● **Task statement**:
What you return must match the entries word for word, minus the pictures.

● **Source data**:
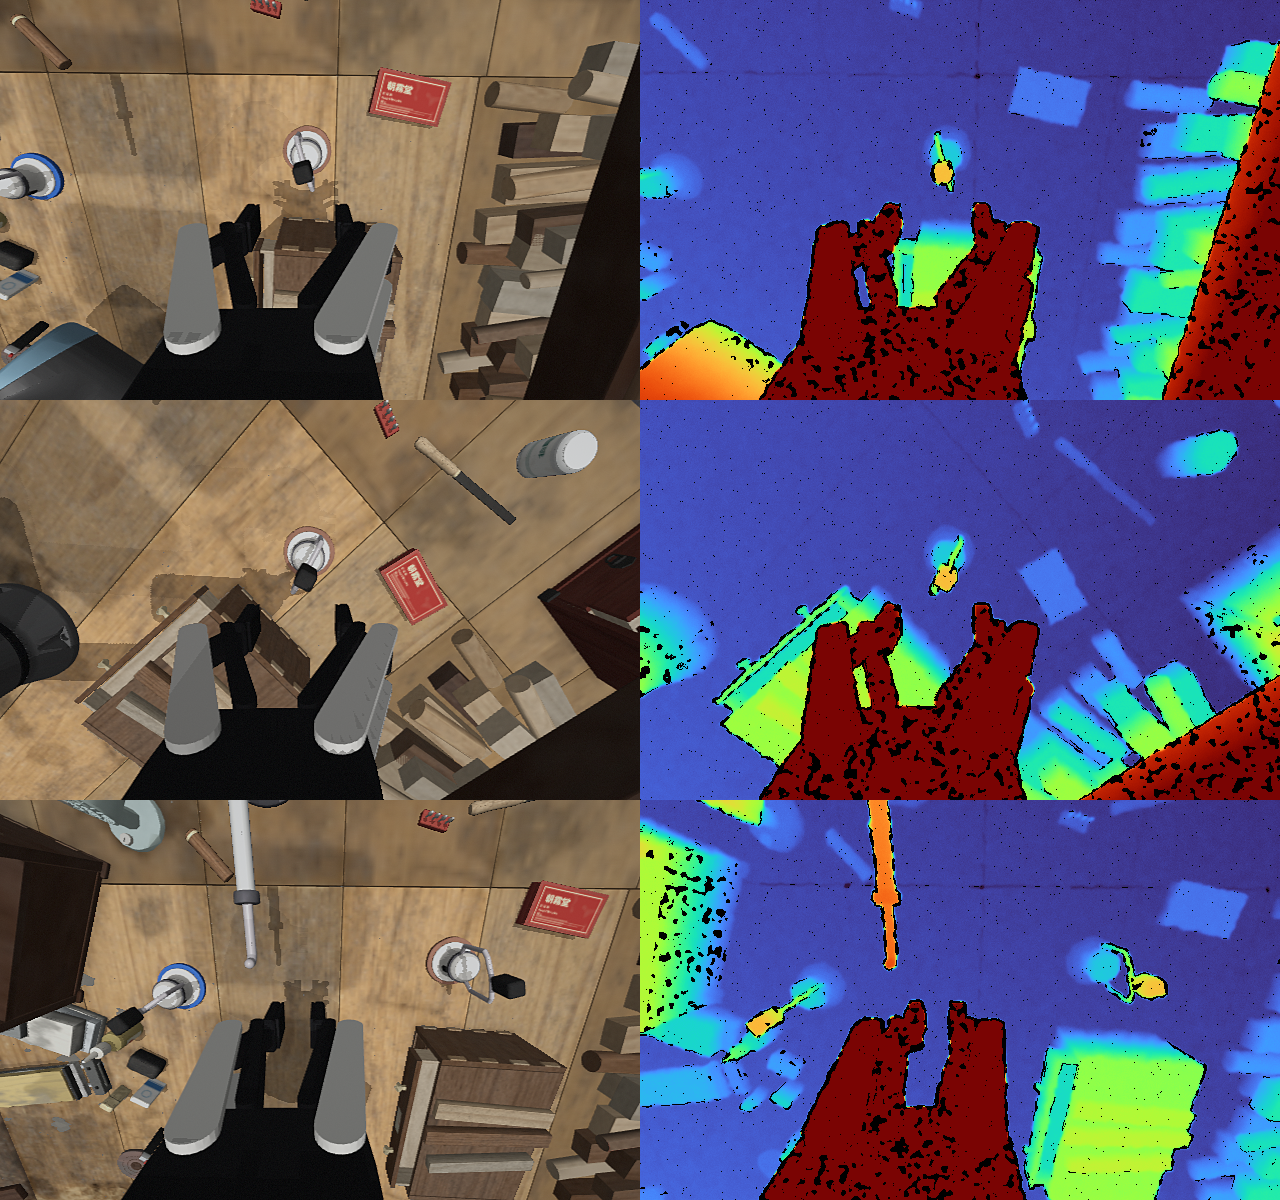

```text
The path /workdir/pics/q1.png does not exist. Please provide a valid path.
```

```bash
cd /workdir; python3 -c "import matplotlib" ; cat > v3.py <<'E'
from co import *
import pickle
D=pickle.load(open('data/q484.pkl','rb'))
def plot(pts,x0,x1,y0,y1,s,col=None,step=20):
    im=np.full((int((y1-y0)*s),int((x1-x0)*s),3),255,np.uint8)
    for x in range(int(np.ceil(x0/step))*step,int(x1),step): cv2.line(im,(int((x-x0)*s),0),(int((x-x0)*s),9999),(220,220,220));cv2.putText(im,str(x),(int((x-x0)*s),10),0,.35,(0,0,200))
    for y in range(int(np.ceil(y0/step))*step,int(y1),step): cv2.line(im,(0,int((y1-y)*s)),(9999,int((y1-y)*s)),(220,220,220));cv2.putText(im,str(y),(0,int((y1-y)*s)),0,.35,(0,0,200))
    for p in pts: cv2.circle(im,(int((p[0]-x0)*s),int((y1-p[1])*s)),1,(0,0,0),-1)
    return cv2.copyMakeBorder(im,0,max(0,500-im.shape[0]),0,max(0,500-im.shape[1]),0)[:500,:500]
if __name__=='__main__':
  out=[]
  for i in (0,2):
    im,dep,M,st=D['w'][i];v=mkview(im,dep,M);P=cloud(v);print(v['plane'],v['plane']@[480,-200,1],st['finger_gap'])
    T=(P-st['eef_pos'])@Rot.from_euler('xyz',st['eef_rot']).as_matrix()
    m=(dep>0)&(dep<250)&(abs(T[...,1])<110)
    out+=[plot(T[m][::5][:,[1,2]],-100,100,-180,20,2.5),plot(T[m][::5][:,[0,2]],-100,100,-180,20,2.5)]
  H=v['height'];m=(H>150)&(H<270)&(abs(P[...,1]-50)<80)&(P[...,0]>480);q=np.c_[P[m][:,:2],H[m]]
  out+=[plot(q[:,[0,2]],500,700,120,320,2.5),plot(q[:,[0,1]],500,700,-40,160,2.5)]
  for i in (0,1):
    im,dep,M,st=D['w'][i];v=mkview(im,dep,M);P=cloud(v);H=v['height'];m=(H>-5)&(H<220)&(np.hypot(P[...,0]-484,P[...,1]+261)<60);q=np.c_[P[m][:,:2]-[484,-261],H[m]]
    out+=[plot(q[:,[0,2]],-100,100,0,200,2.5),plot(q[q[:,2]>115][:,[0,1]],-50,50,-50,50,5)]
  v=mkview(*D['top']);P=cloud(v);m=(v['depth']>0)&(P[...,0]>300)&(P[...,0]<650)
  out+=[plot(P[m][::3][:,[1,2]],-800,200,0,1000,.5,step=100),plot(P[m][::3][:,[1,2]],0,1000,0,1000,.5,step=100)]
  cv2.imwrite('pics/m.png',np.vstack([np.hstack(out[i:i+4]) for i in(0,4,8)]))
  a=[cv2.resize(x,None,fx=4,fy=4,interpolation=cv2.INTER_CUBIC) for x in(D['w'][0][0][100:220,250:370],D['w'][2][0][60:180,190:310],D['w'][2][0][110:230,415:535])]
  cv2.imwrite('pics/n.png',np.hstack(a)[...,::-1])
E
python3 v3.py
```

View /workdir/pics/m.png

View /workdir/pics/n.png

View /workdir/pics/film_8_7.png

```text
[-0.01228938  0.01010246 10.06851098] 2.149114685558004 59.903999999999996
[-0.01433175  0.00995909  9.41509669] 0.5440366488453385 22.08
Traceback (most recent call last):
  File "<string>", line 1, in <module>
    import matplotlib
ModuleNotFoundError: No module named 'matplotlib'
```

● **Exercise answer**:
```text
The path /workdir/pics/q1.png does not exist. Please provide a valid path.
```

```bash
cd /workdir; python3 -c "import matplotlib" ; cat > v3.py <<'E'
from co import *
import pickle
D=pickle.load(open('data/q484.pkl','rb'))
def plot(pts,x0,x1,y0,y1,s,col=None,step=20):
    im=np.full((int((y1-y0)*s),int((x1-x0)*s),3),255,np.uint8)
    for x in range(int(np.ceil(x0/step))*step,int(x1),step): cv2.line(im,(int((x-x0)*s),0),(int((x-x0)*s),9999),(220,220,220));cv2.putText(im,str(x),(int((x-x0)*s),10),0,.35,(0,0,200))
    for y in range(int(np.ceil(y0/step))*step,int(y1),step): cv2.line(im,(0,int((y1-y)*s)),(9999,int((y1-y)*s)),(220,220,220));cv2.putText(im,str(y),(0,int((y1-y)*s)),0,.35,(0,0,200))
    for p in pts: cv2.circle(im,(int((p[0]-x0)*s),int((y1-p[1])*s)),1,(0,0,0),-1)
    return cv2.copyMakeBorder(im,0,max(0,500-im.shape[0]),0,max(0,500-im.shape[1]),0)[:500,:500]
if __name__=='__main__':
  out=[]
  for i in (0,2):
    im,dep,M,st=D['w'][i];v=mkview(im,dep,M);P=cloud(v);print(v['plane'],v['plane']@[480,-200,1],st['finger_gap'])
    T=(P-st['eef_pos'])@Rot.from_euler('xyz',st['eef_rot']).as_matrix()
    m=(dep>0)&(dep<250)&(abs(T[...,1])<110)
    out+=[plot(T[m][::5][:,[1,2]],-100,100,-180,20,2.5),plot(T[m][::5][:,[0,2]],-100,100,-180,20,2.5)]
  H=v['height'];m=(H>150)&(H<270)&(abs(P[...,1]-50)<80)&(P[...,0]>480);q=np.c_[P[m][:,:2],H[m]]
  out+=[plot(q[:,[0,2]],500,700,120,320,2.5),plot(q[:,[0,1]],500,700,-40,160,2.5)]
  for i in (0,1):
    im,dep,M,st=D['w'][i];v=mkview(im,dep,M);P=cloud(v);H=v['height'];m=(H>-5)&(H<220)&(np.hypot(P[...,0]-484,P[...,1]+261)<60);q=np.c_[P[m][:,:2]-[484,-261],H[m]]
    out+=[plot(q[:,[0,2]],-100,100,0,200,2.5),plot(q[q[:,2]>115][:,[0,1]],-50,50,-50,50,5)]
  v=mkview(*D['top']);P=cloud(v);m=(v['depth']>0)&(P[...,0]>300)&(P[...,0]<650)
  out+=[plot(P[m][::3][:,[1,2]],-800,200,0,1000,.5,step=100),plot(P[m][::3][:,[1,2]],0,1000,0,1000,.5,step=100)]
  cv2.imwrite('pics/m.png',np.vstack([np.hstack(out[i:i+4]) for i in(0,4,8)]))
  a=[cv2.resize(x,None,fx=4,fy=4,interpolation=cv2.INTER_CUBIC) for x in(D['w'][0][0][100:220,250:370],D['w'][2][0][60:180,190:310],D['w'][2][0][110:230,415:535])]
  cv2.imwrite('pics/n.png',np.hstack(a)[...,::-1])
E
python3 v3.py
```

View /workdir/pics/m.png

View /workdir/pics/n.png

View /workdir/pics/film_8_7.png

```text
[-0.01228938  0.01010246 10.06851098] 2.149114685558004 59.903999999999996
[-0.01433175  0.00995909  9.41509669] 0.5440366488453385 22.08
Traceback (most recent call last):
  File "<string>", line 1, in <module>
    import matplotlib
ModuleNotFoundError: No module named 'matplotlib'
```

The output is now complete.